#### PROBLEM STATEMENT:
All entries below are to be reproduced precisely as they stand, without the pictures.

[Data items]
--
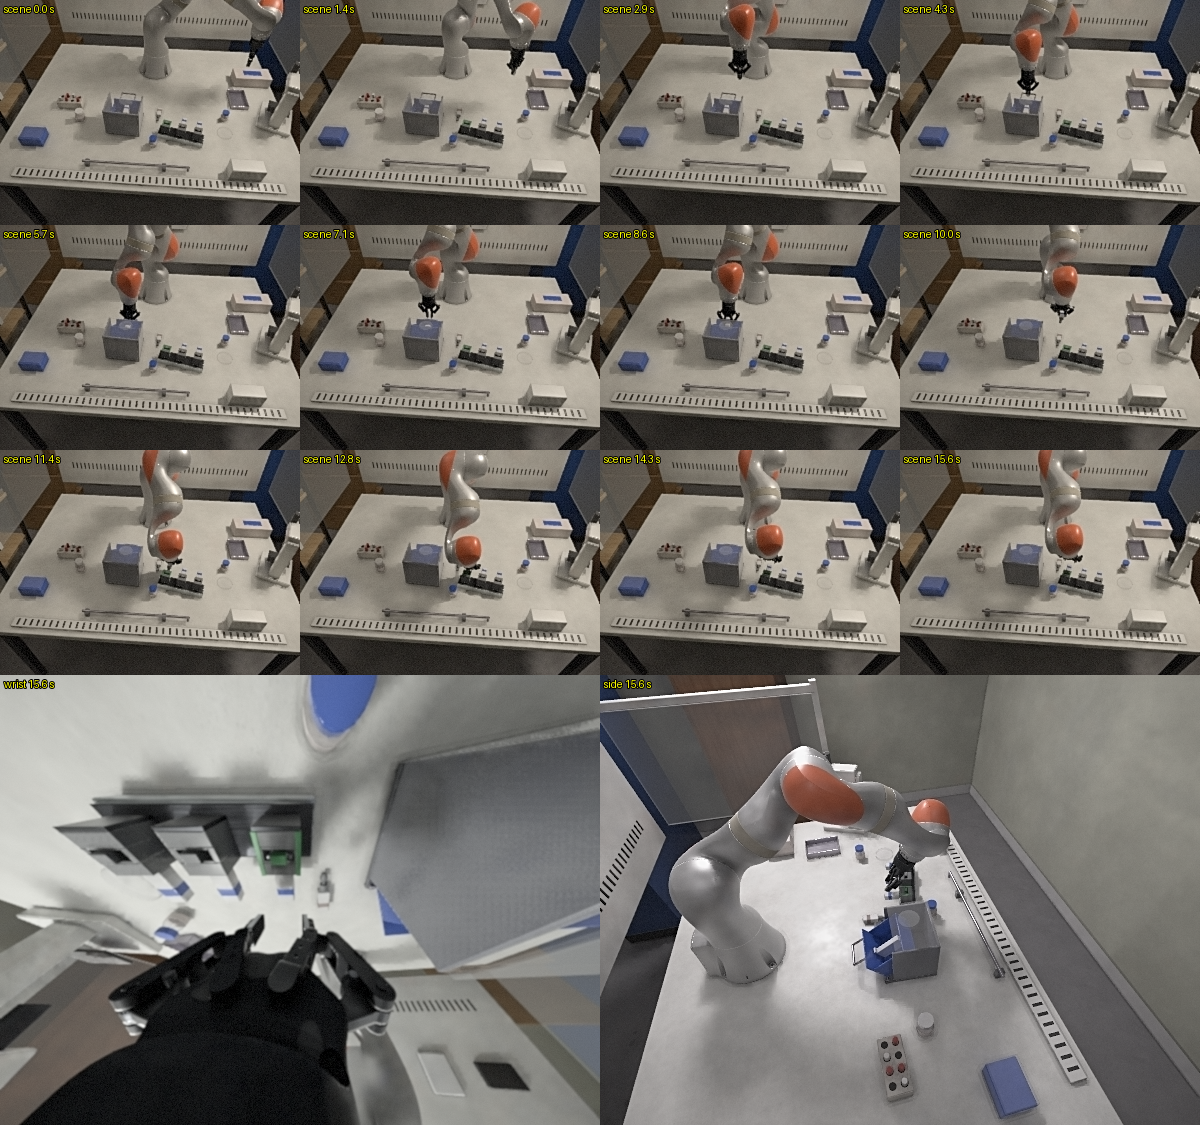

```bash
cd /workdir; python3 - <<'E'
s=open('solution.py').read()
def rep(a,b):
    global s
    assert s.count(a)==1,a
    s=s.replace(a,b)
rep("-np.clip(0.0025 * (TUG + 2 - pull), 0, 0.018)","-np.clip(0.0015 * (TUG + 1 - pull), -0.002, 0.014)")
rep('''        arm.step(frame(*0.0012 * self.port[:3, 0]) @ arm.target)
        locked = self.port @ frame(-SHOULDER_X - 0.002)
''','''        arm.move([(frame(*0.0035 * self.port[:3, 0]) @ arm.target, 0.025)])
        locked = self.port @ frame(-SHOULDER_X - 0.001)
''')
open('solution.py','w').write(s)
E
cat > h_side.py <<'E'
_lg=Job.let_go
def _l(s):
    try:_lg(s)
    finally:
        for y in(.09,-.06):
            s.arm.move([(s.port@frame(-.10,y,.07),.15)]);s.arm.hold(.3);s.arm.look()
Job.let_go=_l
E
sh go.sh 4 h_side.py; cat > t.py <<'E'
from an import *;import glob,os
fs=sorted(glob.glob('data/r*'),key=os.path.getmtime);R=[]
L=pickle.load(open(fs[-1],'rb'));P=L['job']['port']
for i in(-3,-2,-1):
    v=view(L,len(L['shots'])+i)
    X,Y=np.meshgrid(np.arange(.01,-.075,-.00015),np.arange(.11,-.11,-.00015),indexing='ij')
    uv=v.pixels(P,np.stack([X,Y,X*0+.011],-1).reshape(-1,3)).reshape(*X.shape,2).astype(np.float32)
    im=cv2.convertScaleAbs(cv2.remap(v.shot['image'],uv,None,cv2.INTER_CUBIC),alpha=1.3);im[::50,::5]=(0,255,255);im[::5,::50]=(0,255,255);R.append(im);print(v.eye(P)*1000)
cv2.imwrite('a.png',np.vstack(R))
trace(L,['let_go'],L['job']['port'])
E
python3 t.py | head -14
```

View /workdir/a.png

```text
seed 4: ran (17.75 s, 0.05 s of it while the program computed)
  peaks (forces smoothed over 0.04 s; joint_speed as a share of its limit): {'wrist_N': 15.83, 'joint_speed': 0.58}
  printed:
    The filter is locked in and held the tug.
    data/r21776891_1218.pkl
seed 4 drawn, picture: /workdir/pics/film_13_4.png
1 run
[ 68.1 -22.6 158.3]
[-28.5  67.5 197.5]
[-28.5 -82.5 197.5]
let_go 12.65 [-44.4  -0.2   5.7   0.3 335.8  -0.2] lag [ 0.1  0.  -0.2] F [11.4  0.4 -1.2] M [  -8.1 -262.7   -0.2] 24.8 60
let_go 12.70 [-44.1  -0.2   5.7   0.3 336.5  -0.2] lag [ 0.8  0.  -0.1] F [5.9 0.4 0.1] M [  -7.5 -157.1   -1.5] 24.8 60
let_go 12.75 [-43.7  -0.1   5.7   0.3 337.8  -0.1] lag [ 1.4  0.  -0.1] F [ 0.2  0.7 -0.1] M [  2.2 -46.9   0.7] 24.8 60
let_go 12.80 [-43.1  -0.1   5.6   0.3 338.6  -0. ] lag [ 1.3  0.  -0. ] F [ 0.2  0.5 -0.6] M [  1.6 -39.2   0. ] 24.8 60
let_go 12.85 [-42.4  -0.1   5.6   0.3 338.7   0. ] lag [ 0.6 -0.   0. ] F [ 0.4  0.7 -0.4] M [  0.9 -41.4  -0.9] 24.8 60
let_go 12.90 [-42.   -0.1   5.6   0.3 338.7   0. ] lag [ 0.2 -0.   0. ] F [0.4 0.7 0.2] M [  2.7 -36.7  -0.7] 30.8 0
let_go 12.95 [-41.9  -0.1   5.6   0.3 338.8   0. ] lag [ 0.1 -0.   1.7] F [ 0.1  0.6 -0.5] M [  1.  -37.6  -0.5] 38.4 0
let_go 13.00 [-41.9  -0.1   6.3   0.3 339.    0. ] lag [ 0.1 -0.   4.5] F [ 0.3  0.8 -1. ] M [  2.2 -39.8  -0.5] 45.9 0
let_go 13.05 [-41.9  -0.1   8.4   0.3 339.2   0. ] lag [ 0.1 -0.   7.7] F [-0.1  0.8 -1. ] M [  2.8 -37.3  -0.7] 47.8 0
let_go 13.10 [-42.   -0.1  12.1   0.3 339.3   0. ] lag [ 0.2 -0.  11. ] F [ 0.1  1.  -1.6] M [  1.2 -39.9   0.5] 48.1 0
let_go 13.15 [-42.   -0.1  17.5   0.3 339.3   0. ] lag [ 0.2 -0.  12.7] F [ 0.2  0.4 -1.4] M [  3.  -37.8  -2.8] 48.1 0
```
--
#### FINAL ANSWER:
```bash
cd /workdir; python3 - <<'E'
s=open('solution.py').read()
def rep(a,b):
    global s
    assert s.count(a)==1,a
    s=s.replace(a,b)
rep("-np.clip(0.0025 * (TUG + 2 - pull), 0, 0.018)","-np.clip(0.0015 * (TUG + 1 - pull), -0.002, 0.014)")
rep('''        arm.step(frame(*0.0012 * self.port[:3, 0]) @ arm.target)
        locked = self.port @ frame(-SHOULDER_X - 0.002)
''','''        arm.move([(frame(*0.0035 * self.port[:3, 0]) @ arm.target, 0.025)])
        locked = self.port @ frame(-SHOULDER_X - 0.001)
''')
open('solution.py','w').write(s)
E
cat > h_side.py <<'E'
_lg=Job.let_go
def _l(s):
    try:_lg(s)
    finally:
        for y in(.09,-.06):
            s.arm.move([(s.port@frame(-.10,y,.07),.15)]);s.arm.hold(.3);s.arm.look()
Job.let_go=_l
E
sh go.sh 4 h_side.py; cat > t.py <<'E'
from an import *;import glob,os
fs=sorted(glob.glob('data/r*'),key=os.path.getmtime);R=[]
L=pickle.load(open(fs[-1],'rb'));P=L['job']['port']
for i in(-3,-2,-1):
    v=view(L,len(L['shots'])+i)
    X,Y=np.meshgrid(np.arange(.01,-.075,-.00015),np.arange(.11,-.11,-.00015),indexing='ij')
    uv=v.pixels(P,np.stack([X,Y,X*0+.011],-1).reshape(-1,3)).reshape(*X.shape,2).astype(np.float32)
    im=cv2.convertScaleAbs(cv2.remap(v.shot['image'],uv,None,cv2.INTER_CUBIC),alpha=1.3);im[::50,::5]=(0,255,255);im[::5,::50]=(0,255,255);R.append(im);print(v.eye(P)*1000)
cv2.imwrite('a.png',np.vstack(R))
trace(L,['let_go'],L['job']['port'])
E
python3 t.py | head -14
```

View /workdir/a.png

```text
seed 4: ran (17.75 s, 0.05 s of it while the program computed)
  peaks (forces smoothed over 0.04 s; joint_speed as a share of its limit): {'wrist_N': 15.83, 'joint_speed': 0.58}
  printed:
    The filter is locked in and held the tug.
    data/r21776891_1218.pkl
seed 4 drawn, picture: /workdir/pics/film_13_4.png
1 run
[ 68.1 -22.6 158.3]
[-28.5  67.5 197.5]
[-28.5 -82.5 197.5]
let_go 12.65 [-44.4  -0.2   5.7   0.3 335.8  -0.2] lag [ 0.1  0.  -0.2] F [11.4  0.4 -1.2] M [  -8.1 -262.7   -0.2] 24.8 60
let_go 12.70 [-44.1  -0.2   5.7   0.3 336.5  -0.2] lag [ 0.8  0.  -0.1] F [5.9 0.4 0.1] M [  -7.5 -157.1   -1.5] 24.8 60
let_go 12.75 [-43.7  -0.1   5.7   0.3 337.8  -0.1] lag [ 1.4  0.  -0.1] F [ 0.2  0.7 -0.1] M [  2.2 -46.9   0.7] 24.8 60
let_go 12.80 [-43.1  -0.1   5.6   0.3 338.6  -0. ] lag [ 1.3  0.  -0. ] F [ 0.2  0.5 -0.6] M [  1.6 -39.2   0. ] 24.8 60
let_go 12.85 [-42.4  -0.1   5.6   0.3 338.7   0. ] lag [ 0.6 -0.   0. ] F [ 0.4  0.7 -0.4] M [  0.9 -41.4  -0.9] 24.8 60
let_go 12.90 [-42.   -0.1   5.6   0.3 338.7   0. ] lag [ 0.2 -0.   0. ] F [0.4 0.7 0.2] M [  2.7 -36.7  -0.7] 30.8 0
let_go 12.95 [-41.9  -0.1   5.6   0.3 338.8   0. ] lag [ 0.1 -0.   1.7] F [ 0.1  0.6 -0.5] M [  1.  -37.6  -0.5] 38.4 0
let_go 13.00 [-41.9  -0.1   6.3   0.3 339.    0. ] lag [ 0.1 -0.   4.5] F [ 0.3  0.8 -1. ] M [  2.2 -39.8  -0.5] 45.9 0
let_go 13.05 [-41.9  -0.1   8.4   0.3 339.2   0. ] lag [ 0.1 -0.   7.7] F [-0.1  0.8 -1. ] M [  2.8 -37.3  -0.7] 47.8 0
let_go 13.10 [-42.   -0.1  12.1   0.3 339.3   0. ] lag [ 0.2 -0.  11. ] F [ 0.1  1.  -1.6] M [  1.2 -39.9   0.5] 48.1 0
let_go 13.15 [-42.   -0.1  17.5   0.3 339.3   0. ] lag [ 0.2 -0.  12.7] F [ 0.2  0.4 -1.4] M [  3.  -37.8  -2.8] 48.1 0
```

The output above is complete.